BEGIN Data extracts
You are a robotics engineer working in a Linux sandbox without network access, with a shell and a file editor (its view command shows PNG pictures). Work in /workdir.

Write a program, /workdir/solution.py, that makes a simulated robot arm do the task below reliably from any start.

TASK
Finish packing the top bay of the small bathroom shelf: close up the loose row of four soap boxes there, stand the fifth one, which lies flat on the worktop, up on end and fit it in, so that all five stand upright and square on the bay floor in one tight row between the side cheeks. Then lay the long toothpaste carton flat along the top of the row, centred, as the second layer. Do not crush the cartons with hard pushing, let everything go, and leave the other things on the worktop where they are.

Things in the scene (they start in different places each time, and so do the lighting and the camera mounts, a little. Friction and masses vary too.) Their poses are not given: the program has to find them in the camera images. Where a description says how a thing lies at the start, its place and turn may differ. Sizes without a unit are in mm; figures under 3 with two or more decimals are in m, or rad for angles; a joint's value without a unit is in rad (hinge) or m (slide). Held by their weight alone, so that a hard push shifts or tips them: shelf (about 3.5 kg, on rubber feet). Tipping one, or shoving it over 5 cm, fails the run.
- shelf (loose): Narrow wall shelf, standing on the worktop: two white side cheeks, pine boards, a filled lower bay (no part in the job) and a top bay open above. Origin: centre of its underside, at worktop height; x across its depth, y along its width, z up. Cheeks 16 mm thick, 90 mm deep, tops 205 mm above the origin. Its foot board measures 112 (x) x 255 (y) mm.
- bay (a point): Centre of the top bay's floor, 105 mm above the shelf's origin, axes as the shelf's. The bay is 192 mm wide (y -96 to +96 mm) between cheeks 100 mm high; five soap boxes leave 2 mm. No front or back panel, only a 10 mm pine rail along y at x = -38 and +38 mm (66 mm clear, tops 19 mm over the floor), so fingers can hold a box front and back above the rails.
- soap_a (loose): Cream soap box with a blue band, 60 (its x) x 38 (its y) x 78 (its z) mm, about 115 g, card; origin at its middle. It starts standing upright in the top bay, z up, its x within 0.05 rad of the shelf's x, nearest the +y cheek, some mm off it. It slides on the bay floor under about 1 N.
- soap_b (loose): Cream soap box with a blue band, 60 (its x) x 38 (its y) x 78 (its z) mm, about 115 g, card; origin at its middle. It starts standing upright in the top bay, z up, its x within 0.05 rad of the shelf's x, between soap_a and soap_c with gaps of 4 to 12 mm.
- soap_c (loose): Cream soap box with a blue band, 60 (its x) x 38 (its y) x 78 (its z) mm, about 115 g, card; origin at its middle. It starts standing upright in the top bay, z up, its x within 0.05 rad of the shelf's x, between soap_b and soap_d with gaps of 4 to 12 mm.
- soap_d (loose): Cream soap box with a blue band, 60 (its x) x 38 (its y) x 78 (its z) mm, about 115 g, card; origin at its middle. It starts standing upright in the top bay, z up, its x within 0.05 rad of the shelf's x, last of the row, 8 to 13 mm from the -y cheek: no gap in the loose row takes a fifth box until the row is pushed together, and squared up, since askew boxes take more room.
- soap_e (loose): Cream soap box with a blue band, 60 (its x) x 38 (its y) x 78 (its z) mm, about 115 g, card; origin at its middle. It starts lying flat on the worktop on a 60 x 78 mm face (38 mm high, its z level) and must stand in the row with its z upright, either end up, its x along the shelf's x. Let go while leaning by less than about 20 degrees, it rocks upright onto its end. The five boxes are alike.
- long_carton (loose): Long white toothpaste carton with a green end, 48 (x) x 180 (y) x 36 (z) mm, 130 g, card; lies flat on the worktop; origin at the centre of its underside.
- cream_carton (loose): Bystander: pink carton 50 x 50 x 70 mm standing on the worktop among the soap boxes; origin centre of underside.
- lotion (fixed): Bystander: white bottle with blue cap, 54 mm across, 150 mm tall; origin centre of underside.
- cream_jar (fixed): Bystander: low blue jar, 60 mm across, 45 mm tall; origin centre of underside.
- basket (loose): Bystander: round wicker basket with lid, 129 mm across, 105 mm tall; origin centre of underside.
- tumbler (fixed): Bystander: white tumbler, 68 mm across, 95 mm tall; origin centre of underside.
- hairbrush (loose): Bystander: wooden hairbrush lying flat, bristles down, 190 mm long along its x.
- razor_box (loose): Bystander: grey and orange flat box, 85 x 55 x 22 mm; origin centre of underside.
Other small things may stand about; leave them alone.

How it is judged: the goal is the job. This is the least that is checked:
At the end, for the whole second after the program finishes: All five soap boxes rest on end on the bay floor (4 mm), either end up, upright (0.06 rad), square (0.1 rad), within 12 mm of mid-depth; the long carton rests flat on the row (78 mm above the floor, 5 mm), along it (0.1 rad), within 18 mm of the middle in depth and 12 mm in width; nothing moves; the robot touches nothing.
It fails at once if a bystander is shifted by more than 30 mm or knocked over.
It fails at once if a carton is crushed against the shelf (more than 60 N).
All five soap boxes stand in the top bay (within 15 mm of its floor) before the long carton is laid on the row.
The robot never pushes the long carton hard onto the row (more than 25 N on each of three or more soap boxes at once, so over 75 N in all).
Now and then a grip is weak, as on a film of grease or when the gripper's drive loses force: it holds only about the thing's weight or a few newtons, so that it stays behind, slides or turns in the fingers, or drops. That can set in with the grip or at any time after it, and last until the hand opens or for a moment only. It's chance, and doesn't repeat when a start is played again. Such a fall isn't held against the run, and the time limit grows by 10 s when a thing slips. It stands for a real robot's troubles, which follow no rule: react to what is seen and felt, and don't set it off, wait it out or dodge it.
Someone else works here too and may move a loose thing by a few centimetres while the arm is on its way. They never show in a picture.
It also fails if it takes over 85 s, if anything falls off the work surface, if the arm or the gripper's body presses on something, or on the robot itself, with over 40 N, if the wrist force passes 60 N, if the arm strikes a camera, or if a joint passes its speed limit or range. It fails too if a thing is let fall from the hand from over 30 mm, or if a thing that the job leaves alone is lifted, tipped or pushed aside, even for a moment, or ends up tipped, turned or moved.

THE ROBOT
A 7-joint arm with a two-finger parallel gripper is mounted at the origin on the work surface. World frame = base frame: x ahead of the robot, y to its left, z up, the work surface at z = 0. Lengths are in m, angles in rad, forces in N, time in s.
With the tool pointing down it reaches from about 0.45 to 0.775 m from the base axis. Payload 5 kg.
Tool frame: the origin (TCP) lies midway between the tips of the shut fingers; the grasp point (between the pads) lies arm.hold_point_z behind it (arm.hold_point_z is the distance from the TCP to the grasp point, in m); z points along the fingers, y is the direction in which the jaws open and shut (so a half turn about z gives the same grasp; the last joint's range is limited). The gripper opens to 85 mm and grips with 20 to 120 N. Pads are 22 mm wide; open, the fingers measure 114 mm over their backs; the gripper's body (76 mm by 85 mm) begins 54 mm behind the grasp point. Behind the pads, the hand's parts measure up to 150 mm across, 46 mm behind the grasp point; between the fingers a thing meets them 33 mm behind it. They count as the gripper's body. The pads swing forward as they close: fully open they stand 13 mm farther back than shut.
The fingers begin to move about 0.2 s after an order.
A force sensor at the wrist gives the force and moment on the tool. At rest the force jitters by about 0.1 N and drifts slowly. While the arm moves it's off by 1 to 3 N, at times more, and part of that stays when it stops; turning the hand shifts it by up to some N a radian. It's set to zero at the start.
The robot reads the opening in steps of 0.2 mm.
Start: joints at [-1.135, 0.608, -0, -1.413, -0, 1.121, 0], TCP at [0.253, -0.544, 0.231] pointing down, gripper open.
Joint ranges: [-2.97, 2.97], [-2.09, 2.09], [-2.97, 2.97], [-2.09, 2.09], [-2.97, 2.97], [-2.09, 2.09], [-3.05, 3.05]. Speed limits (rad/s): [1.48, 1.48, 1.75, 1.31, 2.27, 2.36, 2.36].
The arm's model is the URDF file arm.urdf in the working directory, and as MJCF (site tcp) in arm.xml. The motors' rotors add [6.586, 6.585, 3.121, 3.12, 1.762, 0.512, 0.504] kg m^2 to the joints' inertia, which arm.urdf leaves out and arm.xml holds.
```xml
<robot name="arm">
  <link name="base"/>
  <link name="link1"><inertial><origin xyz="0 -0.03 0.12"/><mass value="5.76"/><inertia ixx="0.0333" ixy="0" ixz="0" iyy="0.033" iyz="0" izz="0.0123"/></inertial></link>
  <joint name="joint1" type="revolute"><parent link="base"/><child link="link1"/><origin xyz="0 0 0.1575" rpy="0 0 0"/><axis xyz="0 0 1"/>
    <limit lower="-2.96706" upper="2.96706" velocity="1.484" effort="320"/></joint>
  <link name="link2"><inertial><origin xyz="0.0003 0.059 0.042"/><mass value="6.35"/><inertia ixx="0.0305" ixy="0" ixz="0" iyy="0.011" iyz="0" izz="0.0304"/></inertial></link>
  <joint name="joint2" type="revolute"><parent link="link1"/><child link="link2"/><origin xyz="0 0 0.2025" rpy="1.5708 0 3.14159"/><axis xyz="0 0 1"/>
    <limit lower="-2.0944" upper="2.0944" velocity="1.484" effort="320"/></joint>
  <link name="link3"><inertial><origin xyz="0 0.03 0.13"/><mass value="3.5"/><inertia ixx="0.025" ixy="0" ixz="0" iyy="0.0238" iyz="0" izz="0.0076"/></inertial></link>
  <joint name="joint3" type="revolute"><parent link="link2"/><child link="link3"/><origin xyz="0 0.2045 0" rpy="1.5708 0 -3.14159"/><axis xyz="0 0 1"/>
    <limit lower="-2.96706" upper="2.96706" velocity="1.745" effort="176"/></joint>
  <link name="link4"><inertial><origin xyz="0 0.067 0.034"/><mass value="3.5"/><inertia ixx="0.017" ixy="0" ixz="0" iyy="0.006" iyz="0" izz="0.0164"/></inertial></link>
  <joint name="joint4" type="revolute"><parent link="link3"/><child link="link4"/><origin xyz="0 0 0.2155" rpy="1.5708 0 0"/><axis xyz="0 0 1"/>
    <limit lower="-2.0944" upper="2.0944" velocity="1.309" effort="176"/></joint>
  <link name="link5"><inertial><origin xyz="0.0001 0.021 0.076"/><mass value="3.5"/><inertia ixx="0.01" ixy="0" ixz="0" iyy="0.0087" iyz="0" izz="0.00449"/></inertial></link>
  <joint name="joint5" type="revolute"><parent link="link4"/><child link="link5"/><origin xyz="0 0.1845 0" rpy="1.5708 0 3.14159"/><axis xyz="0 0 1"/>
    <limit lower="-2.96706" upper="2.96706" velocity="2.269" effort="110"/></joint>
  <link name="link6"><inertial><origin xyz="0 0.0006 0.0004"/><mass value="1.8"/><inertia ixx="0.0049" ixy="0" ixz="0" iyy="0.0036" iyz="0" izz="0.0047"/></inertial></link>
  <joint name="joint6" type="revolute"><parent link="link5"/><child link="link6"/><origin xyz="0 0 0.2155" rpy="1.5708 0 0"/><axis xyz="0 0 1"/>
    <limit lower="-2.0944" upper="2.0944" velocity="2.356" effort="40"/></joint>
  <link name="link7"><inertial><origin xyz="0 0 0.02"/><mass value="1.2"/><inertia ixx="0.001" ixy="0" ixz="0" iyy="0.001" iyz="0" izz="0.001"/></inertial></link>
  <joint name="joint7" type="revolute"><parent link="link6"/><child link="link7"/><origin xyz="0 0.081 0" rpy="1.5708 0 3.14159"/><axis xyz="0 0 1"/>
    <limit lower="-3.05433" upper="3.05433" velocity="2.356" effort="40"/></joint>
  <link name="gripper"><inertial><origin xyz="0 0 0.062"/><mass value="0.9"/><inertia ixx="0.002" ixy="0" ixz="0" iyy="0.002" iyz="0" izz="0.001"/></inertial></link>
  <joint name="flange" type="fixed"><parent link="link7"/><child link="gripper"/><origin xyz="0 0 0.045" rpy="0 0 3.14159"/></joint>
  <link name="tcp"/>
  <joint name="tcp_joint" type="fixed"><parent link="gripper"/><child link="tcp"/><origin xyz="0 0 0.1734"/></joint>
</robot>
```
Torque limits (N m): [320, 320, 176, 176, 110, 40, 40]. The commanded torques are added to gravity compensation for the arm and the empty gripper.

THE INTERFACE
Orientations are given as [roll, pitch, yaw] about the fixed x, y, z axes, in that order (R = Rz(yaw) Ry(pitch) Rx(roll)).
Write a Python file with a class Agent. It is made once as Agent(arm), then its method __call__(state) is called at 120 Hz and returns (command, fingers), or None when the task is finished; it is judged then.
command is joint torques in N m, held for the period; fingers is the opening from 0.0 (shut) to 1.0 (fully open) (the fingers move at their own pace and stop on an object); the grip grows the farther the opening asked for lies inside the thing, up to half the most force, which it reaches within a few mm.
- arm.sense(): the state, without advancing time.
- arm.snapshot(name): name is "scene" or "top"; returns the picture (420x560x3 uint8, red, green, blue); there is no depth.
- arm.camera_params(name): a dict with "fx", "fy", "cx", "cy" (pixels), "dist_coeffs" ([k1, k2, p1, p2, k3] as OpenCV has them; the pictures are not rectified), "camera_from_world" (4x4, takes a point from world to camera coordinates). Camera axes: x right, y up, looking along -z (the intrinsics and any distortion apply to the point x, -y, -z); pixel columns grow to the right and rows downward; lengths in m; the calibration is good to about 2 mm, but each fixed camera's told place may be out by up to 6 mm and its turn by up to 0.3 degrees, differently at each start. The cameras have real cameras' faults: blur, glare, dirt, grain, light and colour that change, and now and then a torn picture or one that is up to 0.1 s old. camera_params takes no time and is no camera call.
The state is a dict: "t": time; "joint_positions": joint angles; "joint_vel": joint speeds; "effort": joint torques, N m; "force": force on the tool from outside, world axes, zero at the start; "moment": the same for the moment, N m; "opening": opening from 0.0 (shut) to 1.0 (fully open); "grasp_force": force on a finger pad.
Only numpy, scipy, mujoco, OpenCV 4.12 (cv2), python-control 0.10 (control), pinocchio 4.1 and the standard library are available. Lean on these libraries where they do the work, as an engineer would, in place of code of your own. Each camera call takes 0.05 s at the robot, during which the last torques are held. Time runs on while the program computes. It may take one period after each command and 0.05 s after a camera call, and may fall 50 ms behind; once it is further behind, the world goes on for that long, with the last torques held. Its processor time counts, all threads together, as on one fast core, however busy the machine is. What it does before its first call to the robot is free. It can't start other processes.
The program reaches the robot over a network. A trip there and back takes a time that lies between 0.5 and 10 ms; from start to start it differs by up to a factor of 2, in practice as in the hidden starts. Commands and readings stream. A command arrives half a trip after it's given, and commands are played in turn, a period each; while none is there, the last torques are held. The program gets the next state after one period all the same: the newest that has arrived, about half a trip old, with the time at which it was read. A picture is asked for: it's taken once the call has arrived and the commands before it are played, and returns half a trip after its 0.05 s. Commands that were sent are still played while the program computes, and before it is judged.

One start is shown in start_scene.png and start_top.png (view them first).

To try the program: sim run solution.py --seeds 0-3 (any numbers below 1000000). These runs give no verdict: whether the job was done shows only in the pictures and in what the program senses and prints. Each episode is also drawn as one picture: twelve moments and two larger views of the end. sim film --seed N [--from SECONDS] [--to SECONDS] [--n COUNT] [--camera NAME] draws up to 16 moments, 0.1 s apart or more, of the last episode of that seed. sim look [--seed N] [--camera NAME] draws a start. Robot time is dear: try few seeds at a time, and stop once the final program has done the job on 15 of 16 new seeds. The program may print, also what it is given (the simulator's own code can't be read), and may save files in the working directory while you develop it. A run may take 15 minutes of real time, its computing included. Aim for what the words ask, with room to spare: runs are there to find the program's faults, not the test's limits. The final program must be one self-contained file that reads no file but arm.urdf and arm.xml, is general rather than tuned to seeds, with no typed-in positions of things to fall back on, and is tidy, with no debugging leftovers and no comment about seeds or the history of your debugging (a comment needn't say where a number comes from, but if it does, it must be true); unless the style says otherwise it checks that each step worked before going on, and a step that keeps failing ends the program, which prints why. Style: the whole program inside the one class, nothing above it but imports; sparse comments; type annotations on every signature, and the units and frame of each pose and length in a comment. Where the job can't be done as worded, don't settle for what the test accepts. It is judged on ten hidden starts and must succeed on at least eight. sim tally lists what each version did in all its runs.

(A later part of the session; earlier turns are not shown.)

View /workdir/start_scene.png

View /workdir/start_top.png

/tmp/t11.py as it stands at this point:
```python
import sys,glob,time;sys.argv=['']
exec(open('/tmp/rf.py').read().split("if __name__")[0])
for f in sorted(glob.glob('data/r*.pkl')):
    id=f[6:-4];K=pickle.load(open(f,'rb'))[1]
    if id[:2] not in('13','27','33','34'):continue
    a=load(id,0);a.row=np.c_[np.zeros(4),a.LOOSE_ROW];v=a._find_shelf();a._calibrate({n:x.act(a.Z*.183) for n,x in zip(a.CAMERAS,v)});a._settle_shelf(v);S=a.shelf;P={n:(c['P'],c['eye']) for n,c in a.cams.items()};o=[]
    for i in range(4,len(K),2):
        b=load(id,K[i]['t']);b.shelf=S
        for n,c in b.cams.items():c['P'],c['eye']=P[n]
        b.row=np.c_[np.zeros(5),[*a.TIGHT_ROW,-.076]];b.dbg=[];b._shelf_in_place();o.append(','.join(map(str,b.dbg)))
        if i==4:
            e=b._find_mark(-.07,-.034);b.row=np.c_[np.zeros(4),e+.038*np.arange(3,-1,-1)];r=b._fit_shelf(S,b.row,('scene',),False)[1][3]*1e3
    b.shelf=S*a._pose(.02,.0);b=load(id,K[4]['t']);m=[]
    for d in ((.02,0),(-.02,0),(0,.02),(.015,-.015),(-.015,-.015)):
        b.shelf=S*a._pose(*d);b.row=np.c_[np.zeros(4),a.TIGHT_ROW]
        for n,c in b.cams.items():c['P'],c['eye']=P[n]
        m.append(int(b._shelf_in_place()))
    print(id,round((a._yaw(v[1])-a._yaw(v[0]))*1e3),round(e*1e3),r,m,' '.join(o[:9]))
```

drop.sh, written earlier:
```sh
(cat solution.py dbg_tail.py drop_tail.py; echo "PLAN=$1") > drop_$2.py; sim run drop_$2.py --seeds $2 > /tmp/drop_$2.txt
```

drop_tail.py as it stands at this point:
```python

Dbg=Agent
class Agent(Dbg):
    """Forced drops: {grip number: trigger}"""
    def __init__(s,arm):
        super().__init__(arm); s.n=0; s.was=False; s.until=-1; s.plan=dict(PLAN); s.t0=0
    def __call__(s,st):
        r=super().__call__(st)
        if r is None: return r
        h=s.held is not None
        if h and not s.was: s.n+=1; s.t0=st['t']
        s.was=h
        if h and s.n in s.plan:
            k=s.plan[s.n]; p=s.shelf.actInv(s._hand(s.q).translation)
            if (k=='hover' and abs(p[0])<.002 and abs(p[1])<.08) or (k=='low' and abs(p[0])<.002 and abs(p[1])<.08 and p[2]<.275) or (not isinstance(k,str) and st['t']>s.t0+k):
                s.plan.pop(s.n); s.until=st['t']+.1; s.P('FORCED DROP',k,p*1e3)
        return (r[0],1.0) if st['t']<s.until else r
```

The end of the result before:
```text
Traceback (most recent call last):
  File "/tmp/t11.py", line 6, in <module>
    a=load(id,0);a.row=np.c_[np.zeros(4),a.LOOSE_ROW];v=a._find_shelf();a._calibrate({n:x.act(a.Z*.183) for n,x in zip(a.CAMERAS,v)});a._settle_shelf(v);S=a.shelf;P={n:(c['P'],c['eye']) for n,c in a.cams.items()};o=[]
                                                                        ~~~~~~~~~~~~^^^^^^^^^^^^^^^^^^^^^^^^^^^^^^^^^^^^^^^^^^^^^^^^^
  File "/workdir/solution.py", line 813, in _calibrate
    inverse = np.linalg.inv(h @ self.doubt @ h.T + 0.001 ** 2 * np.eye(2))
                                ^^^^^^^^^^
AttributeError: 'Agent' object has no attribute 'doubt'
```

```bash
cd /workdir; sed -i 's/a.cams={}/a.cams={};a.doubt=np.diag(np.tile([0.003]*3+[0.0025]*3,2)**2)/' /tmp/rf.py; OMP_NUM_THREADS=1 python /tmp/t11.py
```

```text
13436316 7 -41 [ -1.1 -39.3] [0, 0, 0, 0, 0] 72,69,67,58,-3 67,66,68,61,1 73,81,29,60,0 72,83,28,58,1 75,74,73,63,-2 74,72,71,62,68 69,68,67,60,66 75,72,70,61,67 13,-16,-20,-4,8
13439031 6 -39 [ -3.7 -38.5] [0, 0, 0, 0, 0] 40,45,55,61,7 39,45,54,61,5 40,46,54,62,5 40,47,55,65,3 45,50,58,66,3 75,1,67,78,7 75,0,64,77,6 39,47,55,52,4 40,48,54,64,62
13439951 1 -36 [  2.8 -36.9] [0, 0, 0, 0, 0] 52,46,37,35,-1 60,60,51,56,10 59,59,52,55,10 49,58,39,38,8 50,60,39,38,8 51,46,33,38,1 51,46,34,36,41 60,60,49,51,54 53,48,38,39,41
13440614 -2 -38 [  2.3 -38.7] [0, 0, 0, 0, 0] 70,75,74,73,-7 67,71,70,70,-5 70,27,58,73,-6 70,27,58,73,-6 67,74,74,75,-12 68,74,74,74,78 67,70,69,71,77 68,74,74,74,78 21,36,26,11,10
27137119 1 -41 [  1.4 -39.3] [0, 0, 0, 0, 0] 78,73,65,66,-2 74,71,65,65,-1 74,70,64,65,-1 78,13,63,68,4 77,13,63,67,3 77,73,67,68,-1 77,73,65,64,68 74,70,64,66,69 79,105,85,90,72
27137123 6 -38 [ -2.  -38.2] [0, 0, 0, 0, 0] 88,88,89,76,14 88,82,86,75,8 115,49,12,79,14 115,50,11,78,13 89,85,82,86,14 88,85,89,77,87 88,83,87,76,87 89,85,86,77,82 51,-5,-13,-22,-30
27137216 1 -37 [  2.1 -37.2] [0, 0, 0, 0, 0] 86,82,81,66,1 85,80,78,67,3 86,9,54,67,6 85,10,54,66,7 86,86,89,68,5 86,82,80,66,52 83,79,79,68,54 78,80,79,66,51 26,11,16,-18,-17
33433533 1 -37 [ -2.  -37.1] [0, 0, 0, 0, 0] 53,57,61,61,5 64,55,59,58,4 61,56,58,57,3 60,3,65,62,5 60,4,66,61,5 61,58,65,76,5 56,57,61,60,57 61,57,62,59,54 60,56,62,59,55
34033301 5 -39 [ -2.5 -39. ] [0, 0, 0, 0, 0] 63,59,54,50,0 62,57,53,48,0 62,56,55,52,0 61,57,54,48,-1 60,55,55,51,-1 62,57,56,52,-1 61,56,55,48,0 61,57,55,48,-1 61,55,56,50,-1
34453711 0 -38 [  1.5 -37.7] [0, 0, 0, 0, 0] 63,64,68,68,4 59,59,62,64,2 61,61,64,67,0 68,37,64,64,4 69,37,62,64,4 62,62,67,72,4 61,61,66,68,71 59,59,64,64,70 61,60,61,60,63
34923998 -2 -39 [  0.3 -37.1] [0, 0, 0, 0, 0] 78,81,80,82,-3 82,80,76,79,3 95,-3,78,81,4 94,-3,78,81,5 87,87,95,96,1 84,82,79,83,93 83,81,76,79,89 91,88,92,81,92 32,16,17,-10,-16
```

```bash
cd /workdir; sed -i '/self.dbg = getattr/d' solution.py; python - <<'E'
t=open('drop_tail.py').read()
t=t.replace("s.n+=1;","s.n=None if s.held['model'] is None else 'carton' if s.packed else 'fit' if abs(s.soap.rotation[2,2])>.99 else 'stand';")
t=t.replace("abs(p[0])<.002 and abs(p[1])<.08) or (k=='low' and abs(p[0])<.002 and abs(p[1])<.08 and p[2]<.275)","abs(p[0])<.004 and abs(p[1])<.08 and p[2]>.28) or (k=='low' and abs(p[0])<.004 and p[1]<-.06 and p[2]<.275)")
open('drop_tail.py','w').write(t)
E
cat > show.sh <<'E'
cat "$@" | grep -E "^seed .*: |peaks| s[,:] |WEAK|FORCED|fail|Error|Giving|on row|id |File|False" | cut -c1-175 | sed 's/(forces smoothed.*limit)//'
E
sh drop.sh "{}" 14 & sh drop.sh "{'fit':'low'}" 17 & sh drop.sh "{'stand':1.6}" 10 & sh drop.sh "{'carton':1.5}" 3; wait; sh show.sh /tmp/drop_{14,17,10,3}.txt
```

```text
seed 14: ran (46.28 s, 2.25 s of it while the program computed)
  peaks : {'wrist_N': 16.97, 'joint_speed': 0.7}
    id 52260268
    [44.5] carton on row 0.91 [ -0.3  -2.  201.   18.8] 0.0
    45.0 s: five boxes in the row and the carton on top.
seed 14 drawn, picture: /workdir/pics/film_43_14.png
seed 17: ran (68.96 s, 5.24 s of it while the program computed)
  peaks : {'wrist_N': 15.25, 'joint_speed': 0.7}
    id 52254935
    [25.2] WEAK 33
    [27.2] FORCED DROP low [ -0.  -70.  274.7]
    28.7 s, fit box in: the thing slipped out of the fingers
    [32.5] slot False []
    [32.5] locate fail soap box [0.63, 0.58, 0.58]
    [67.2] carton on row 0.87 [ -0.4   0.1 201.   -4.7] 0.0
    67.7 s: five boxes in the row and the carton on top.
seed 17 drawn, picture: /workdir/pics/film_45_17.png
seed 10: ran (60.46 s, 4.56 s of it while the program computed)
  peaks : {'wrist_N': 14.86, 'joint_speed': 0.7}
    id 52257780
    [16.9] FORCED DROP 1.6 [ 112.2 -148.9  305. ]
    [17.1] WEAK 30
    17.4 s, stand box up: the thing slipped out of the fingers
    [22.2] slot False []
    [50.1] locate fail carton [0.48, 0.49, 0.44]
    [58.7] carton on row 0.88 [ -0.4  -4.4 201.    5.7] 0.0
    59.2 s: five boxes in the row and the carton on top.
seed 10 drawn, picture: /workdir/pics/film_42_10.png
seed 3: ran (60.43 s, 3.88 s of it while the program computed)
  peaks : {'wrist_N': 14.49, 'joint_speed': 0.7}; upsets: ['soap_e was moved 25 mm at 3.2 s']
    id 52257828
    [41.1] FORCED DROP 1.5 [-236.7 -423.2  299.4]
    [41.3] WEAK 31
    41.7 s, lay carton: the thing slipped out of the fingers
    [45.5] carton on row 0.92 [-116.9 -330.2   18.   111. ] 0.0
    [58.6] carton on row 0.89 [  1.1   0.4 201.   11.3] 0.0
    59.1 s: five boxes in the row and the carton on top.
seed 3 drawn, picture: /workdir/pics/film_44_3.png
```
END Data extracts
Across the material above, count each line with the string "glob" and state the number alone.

2